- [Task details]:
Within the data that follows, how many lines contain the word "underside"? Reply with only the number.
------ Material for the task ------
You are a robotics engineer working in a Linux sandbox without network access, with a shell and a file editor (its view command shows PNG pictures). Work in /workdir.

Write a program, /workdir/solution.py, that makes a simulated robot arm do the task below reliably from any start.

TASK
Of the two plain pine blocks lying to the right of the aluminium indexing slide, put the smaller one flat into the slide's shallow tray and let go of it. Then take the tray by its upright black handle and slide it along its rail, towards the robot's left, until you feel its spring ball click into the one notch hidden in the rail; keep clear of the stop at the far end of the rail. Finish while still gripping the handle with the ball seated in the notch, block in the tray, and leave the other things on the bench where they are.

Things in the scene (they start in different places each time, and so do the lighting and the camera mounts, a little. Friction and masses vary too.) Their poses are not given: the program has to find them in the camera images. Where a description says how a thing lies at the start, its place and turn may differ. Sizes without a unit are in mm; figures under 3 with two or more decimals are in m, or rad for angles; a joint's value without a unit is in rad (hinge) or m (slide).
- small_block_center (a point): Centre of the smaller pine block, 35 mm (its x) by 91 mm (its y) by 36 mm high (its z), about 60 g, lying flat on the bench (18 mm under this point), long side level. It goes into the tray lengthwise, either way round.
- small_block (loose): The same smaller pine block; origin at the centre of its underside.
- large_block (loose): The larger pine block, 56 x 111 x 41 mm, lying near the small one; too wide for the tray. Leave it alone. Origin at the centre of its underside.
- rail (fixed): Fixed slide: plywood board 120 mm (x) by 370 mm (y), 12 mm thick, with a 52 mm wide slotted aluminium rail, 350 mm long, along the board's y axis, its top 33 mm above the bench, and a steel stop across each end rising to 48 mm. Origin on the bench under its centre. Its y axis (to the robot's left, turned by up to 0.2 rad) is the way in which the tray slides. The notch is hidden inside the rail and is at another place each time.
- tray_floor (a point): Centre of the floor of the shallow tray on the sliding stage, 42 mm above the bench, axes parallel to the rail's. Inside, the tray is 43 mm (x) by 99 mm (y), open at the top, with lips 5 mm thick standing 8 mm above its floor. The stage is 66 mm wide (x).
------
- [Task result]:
2